Después de una primavera horripilante, ha aparecido el buen tiempo en el norte de España y, por lo que se ve, este fin de semana todos nosotros hemos decidido ir a la playa al mismo tiempo, provocando el embotellamiento circulatorio que era de esperar. Todos lo sabíamos y aún así nos hemos metido en el coche y nos hemos preparado para permanecer detenidos en la carretera durante horas, tratando de no segregar cantidades excesivas de odio hacia nuestros semejantes. Una vez superado el atasco, hemos llegado a la playa y hemos buscado un sitio para aparcar el coche, dando muchas vueltas al sol mientras nuestros hijos perdían la paciencia y comenzaban a pelearse en el asiento de atrás. Cuando hemos aparcado el vehículo, hemos accedido a la playa y ha comenzado la lucha por los metros cuadrados de arena que quedaban sin ocupar. Una vez logrado el espacio personal y ubicados ya nuestros múltiples enseres y bultos, nos hemos dedicado a pasar calor y a tratar de conseguir que nuestros hijos no se quemen por efecto del sol, no se ahoguen en el mar o que no se pierdan entre la turbamulta. Al cabo de un rato, ya era hora de volver a casa, y el procedimiento migratorio de la ida se reproduce a la vuelta.
Esta dinámica es regresiva y nos coloca en el mismo plano evolutivo que el ganado ovino. Cuando decidimos aprovechar el día en la playa con nuestros conciudadanos estamos entregando nuestra individualidad personal, y antes de salir de casa colgamos voluntariamente el raciocinio humano en el perchero de la entrada. Es evidente que cuando uno tiene hijos pequeños no queda otro remedio que salir de casa, y la playa es un lugar idóneo para que los niños se desfoguen; por tanto, mientras todos tengamos el mismo calendario laboral, hay motivos para pensar que las masificaciones tremendas de los fines de semana continuarán produciéndose.
Lo que verdaderamente impresiona es que en estas aglomeraciones humanas se ven a veces personas que podrían ahorrarse todo esto, y me refiero, por ejemplo, a todos esos españoles que por motivos diversos no trabajan. Son los parados, los jubilados, los estudiantes universitarios, etc. Cada uno de ellos tiene sus circunstancias vitales y sus desgracias particulares, ante las cuales sólo podemos manifestar el más consternado de nuestros apoyos, pero es evidente que estas personas pueden ir a la playa cualquier día y que, en consecuencia, estas personas podrían renunciar a ir a la playa en las jornadas de marabunta popular. Sin embargo, cuando estamos en la playa vemos a esta gente allí. Han venido. Están compartiendo con nosotros las inconveniencias de la masa.

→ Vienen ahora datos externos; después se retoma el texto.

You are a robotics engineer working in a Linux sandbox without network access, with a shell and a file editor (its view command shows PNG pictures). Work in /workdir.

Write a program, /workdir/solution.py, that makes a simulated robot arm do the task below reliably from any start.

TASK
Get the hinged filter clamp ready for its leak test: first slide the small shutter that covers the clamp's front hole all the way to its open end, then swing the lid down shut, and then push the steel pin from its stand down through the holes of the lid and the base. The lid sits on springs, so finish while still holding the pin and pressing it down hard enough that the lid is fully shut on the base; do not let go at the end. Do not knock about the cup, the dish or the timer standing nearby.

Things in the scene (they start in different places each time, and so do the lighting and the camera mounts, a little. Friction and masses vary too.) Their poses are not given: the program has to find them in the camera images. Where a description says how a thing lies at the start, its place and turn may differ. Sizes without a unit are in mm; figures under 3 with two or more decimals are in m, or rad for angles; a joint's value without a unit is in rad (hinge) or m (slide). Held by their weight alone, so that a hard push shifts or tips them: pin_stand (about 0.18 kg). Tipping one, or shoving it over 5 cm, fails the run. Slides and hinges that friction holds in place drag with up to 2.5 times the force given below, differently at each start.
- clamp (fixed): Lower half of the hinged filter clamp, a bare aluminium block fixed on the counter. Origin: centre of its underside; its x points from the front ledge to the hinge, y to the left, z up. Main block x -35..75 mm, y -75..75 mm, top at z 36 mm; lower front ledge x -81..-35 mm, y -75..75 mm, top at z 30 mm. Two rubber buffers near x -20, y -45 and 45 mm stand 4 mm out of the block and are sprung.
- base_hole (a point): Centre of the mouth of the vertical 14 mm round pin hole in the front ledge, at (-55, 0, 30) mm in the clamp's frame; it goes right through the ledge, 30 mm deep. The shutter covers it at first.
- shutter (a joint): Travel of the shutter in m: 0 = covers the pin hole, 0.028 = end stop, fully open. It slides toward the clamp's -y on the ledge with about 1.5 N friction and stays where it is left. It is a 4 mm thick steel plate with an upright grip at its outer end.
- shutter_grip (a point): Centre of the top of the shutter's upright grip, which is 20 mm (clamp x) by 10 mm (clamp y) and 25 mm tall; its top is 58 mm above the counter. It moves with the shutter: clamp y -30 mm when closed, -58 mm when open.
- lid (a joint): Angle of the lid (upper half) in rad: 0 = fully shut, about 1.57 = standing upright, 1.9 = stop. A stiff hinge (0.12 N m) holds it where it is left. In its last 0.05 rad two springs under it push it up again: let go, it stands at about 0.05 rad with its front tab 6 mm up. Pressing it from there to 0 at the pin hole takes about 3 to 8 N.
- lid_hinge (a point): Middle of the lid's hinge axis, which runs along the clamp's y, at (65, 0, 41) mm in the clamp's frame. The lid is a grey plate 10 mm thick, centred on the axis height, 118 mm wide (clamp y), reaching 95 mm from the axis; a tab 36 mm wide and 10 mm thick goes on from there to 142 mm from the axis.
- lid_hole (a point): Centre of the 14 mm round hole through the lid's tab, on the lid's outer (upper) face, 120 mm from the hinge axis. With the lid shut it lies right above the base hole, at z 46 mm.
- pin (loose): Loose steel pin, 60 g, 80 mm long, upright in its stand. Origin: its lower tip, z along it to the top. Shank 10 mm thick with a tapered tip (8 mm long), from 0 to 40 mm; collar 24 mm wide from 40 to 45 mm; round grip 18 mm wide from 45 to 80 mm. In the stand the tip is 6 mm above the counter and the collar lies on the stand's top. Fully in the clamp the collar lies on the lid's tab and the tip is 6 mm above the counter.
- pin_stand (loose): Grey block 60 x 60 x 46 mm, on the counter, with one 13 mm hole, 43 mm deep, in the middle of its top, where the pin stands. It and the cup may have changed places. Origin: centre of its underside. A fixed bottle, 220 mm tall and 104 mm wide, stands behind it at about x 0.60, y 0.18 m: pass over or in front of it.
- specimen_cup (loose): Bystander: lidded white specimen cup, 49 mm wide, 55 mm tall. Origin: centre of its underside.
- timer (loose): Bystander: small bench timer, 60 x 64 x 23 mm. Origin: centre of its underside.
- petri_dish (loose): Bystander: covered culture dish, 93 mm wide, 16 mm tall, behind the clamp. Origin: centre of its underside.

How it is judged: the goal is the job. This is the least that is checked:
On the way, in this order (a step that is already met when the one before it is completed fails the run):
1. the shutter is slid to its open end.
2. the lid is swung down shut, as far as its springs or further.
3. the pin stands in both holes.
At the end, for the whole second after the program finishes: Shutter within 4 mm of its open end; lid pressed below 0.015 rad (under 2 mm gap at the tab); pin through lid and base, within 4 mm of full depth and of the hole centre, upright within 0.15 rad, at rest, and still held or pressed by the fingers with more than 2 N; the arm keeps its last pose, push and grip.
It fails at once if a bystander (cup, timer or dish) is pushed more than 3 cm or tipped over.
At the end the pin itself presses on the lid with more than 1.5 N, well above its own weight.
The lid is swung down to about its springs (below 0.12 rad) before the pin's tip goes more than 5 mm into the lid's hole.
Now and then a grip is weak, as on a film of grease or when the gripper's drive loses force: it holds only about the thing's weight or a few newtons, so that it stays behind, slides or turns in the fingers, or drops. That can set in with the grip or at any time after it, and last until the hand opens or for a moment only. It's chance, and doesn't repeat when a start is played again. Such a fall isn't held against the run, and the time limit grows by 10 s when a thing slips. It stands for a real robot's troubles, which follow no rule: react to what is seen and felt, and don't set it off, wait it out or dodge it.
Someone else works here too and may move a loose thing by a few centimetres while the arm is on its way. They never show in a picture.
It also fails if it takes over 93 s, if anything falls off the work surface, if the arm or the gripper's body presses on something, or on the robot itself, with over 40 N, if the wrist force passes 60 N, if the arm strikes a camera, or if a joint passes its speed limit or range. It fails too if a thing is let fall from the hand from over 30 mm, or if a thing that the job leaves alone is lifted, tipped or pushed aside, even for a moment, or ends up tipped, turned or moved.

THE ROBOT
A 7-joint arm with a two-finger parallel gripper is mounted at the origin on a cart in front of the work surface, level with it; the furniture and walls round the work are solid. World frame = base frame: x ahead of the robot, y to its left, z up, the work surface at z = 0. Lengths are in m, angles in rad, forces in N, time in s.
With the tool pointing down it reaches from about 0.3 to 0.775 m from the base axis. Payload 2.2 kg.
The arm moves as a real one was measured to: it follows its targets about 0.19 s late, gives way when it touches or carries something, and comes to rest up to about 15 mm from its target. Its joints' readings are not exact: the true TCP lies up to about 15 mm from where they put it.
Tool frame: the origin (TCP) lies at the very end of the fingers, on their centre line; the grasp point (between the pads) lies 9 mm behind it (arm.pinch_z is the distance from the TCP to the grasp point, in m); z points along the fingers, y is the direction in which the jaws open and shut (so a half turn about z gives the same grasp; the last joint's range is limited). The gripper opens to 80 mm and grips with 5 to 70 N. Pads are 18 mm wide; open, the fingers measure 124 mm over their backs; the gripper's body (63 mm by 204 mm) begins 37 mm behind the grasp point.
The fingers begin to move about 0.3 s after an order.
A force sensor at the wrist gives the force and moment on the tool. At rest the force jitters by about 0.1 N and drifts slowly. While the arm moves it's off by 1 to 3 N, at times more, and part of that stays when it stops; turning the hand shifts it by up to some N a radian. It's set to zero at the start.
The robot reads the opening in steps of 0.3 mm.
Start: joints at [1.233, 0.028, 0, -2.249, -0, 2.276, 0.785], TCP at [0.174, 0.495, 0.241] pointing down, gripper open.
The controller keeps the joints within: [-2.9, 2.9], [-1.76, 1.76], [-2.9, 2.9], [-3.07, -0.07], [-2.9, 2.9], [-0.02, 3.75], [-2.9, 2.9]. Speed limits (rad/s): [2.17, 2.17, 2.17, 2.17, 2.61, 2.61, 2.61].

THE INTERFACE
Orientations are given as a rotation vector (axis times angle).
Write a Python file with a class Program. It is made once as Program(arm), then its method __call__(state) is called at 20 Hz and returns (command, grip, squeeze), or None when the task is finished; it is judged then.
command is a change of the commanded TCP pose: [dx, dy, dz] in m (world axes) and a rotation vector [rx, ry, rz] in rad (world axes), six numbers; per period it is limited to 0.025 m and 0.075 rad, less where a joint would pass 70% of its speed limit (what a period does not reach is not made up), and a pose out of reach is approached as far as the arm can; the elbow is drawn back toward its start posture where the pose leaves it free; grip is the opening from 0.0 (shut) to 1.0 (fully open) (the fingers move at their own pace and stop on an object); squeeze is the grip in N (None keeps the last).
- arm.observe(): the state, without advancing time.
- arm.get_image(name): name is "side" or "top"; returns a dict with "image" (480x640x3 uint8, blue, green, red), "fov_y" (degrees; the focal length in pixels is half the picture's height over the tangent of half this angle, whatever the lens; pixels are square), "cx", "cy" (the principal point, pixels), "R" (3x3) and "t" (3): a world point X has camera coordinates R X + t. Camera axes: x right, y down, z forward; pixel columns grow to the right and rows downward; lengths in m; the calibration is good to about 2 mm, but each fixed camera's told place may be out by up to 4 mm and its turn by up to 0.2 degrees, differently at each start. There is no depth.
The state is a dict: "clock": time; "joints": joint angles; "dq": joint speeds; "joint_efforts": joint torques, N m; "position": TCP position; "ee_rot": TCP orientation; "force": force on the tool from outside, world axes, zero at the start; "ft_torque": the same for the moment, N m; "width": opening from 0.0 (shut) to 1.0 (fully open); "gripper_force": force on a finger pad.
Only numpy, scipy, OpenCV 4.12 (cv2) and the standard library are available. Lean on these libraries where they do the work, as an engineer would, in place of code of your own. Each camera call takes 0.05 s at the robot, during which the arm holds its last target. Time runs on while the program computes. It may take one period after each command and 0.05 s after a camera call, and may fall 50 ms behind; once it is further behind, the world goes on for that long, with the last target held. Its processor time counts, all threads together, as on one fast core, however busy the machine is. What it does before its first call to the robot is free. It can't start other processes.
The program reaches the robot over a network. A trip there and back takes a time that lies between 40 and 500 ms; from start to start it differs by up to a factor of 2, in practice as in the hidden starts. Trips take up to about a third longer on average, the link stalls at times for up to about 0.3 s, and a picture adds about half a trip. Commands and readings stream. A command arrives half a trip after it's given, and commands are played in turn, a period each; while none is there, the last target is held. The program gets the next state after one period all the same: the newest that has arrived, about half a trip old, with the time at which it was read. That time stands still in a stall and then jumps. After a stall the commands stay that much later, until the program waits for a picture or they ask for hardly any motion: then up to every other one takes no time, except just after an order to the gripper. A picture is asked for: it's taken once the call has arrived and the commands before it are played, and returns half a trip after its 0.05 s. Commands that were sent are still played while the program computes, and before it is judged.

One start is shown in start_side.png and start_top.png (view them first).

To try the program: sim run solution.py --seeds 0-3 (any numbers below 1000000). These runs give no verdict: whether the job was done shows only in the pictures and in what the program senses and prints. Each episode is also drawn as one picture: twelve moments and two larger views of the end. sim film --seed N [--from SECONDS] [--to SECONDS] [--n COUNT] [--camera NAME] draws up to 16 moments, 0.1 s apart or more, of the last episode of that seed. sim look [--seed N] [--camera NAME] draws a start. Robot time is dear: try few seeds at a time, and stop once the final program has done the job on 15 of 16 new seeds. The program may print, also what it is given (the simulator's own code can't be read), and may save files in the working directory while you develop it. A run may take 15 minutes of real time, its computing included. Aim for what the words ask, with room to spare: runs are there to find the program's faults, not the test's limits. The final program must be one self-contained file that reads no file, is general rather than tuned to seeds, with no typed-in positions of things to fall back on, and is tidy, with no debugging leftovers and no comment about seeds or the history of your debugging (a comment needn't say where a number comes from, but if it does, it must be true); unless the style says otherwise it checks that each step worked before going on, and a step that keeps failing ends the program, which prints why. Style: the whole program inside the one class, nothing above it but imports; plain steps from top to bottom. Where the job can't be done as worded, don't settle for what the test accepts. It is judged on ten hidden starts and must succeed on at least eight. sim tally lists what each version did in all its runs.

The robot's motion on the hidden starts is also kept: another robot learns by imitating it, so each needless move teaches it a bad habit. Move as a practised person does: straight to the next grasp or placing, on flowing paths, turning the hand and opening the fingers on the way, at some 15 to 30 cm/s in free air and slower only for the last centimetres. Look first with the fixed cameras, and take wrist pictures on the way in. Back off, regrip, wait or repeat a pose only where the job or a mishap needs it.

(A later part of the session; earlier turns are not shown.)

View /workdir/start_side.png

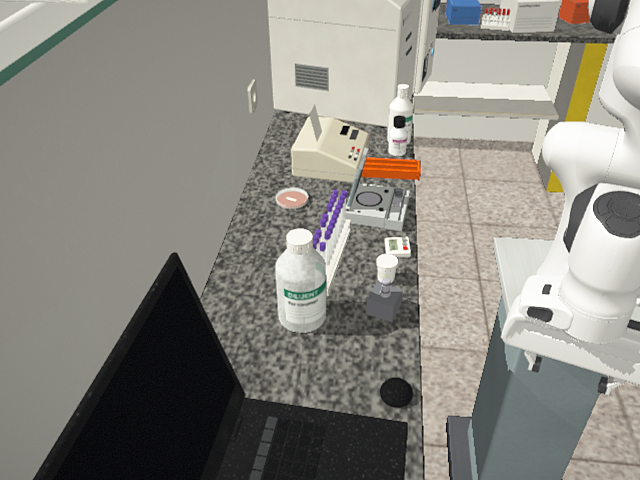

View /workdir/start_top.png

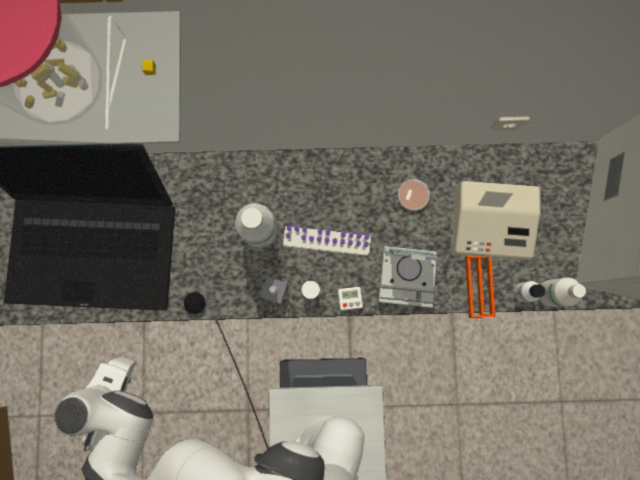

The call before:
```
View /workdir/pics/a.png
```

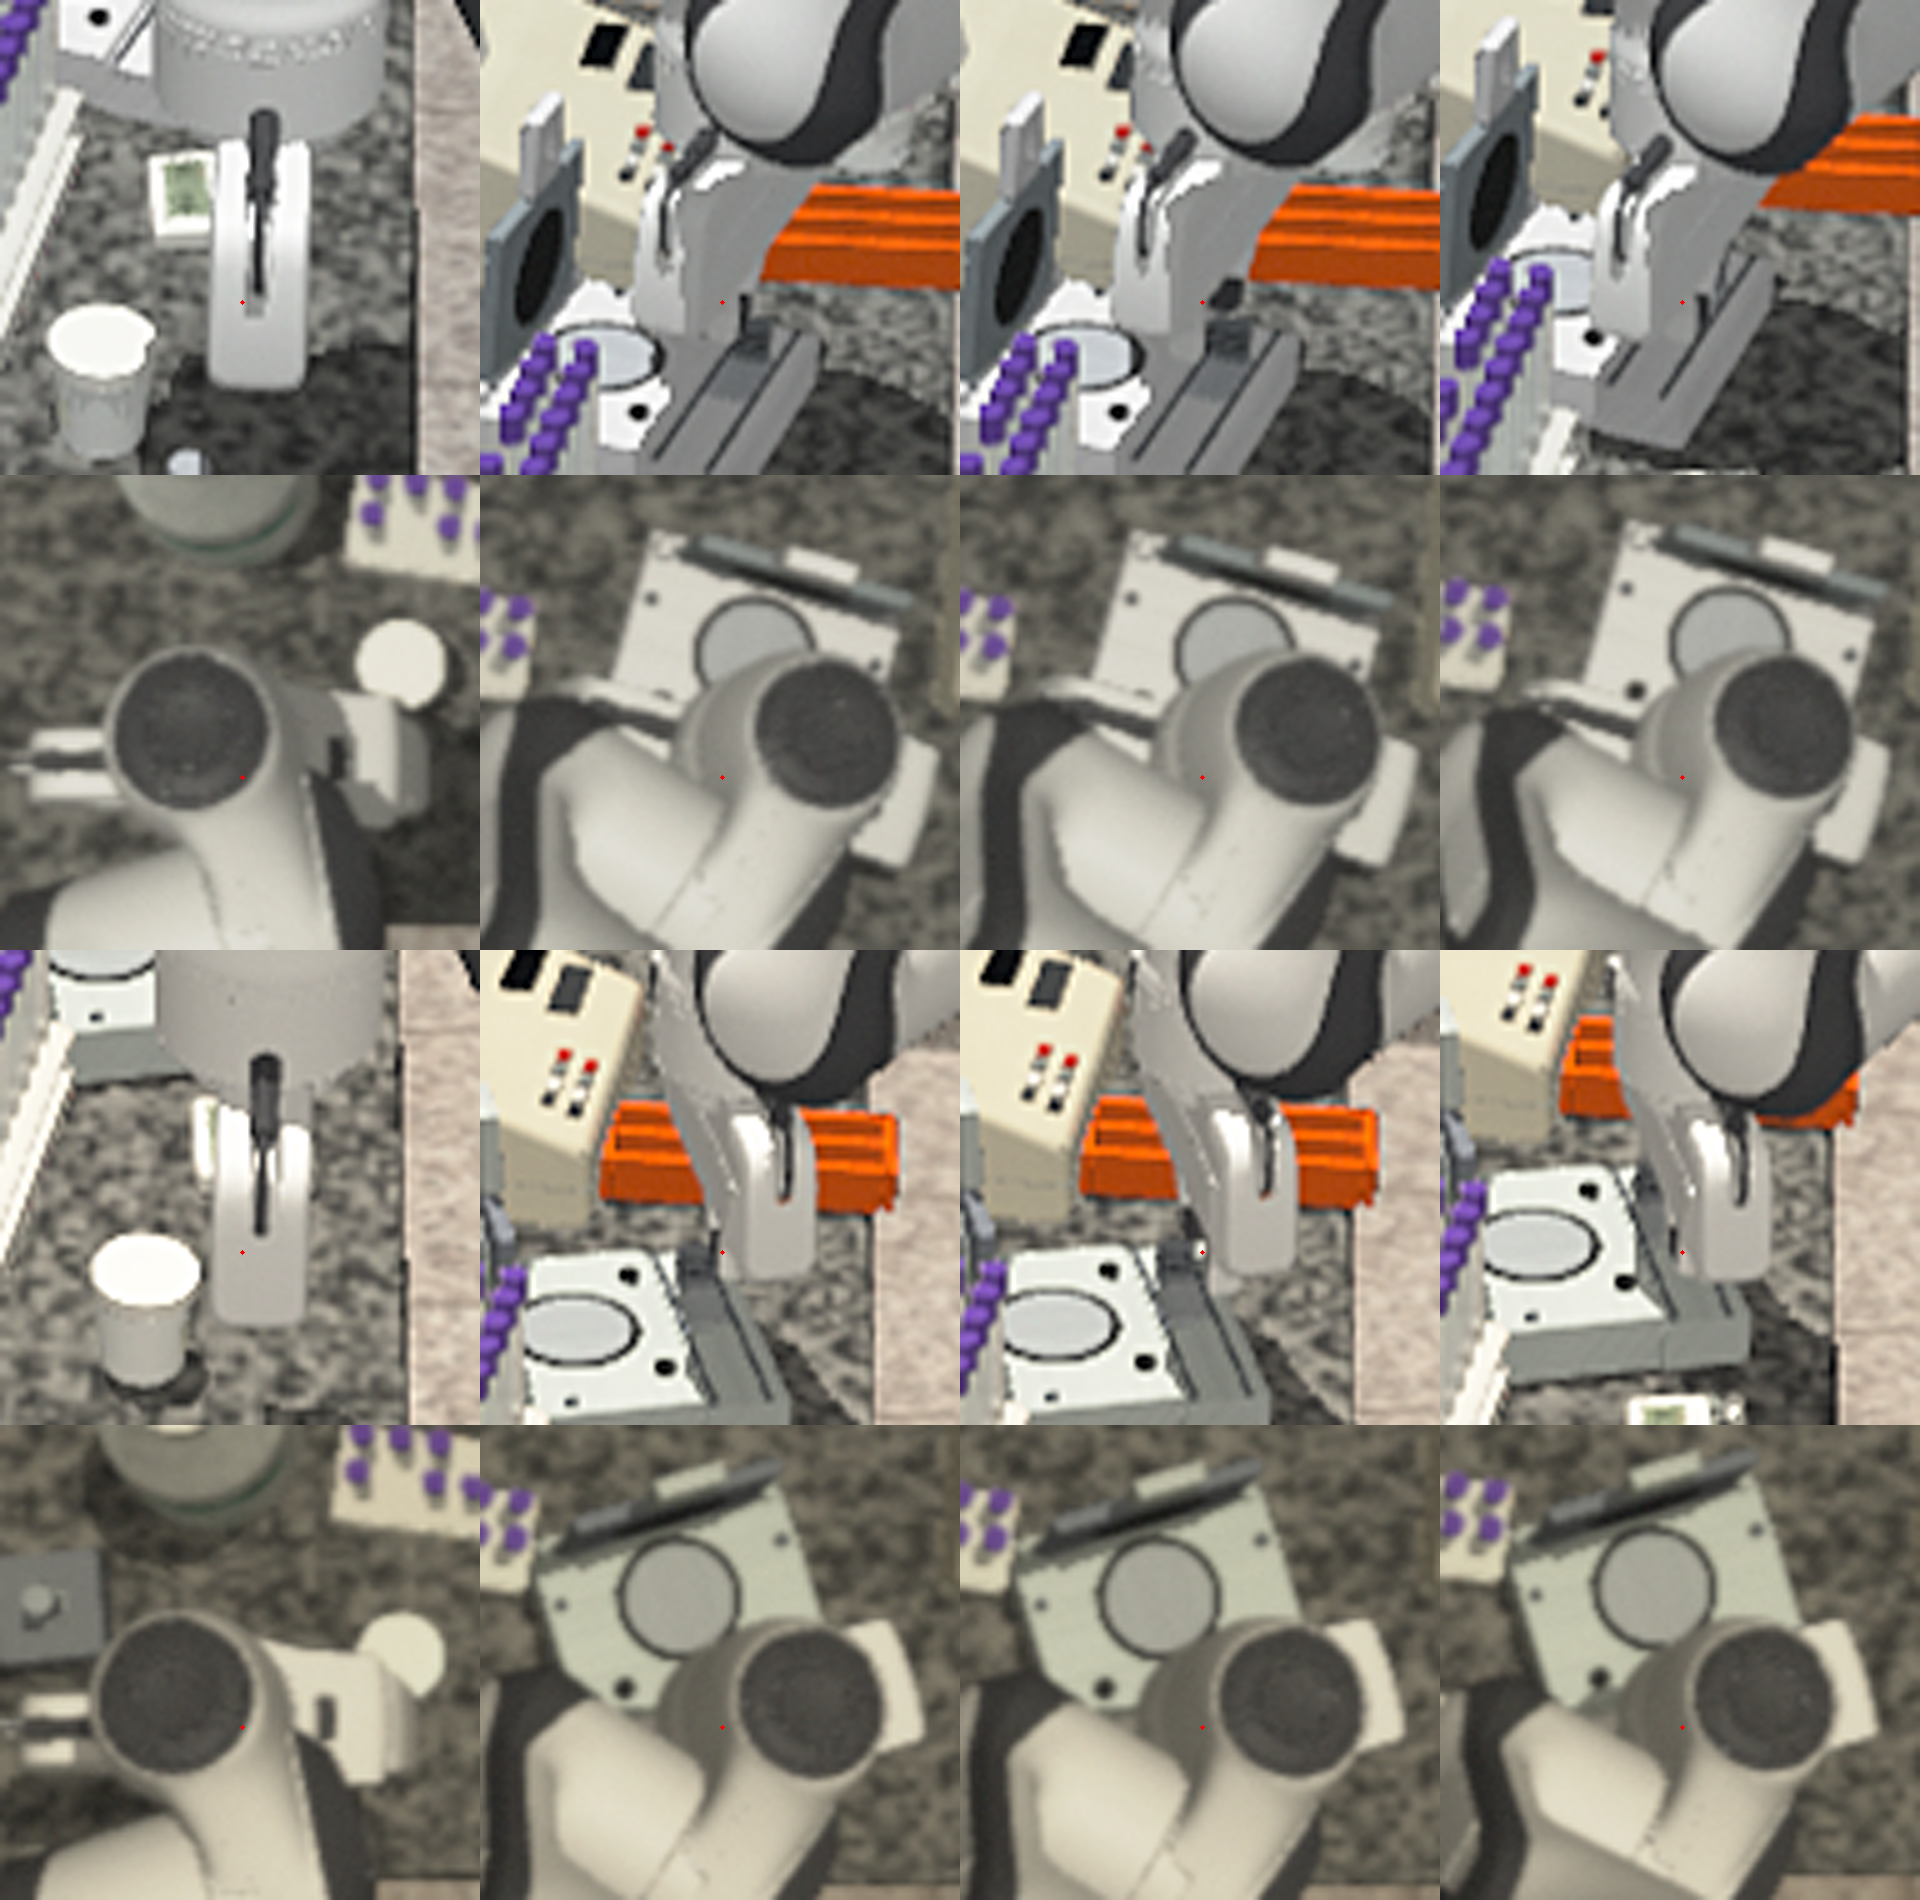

También sorprende ver entre estas multitudes a parejas adultas sin niños. Cuando uno no tiene niños, se pierde la experiencia asombrosa de la convivencia infantil y no puede disfrutar del cariño y de las ocurrencias de estos personajes, pero como leve compensación uno puede quedarse en casa un domingo, tranquilamente, a la sombra, leyendo un libro y dando quizá un paseo antes de comer. Estos placeres tal vez sean miserables, pero constituyen un lujo asiático si los comparamos con las apreturas multitudinarias que hemos descrito al principio. Sin embargo, hay gente adulta sin responsabilidades familiares que, contra lo que cabría imaginar, se mete en el coche un domingo y se incrusta en la caravana demencial con destino a la playa.
Ante este comportamiento, que parece profundamente irreflexivo, uno se encoge de hombros porque ve que esto pertenece a la inercia pura, la inercia como fenómeno físico imparable. Es decir, que hay un determinado número de personas que se mueven con la marea, sin iniciativa personal, como si fueran un corcho, y que indefectiblemente van allí donde más gente haya. Se entiende que a estas personas no les molesta la aglomeración, sino que incluso podemos empezar a pensar que les gusta y que disfrutan con el aroma de la concentración física. “Menudo ambientazo”, pensarán.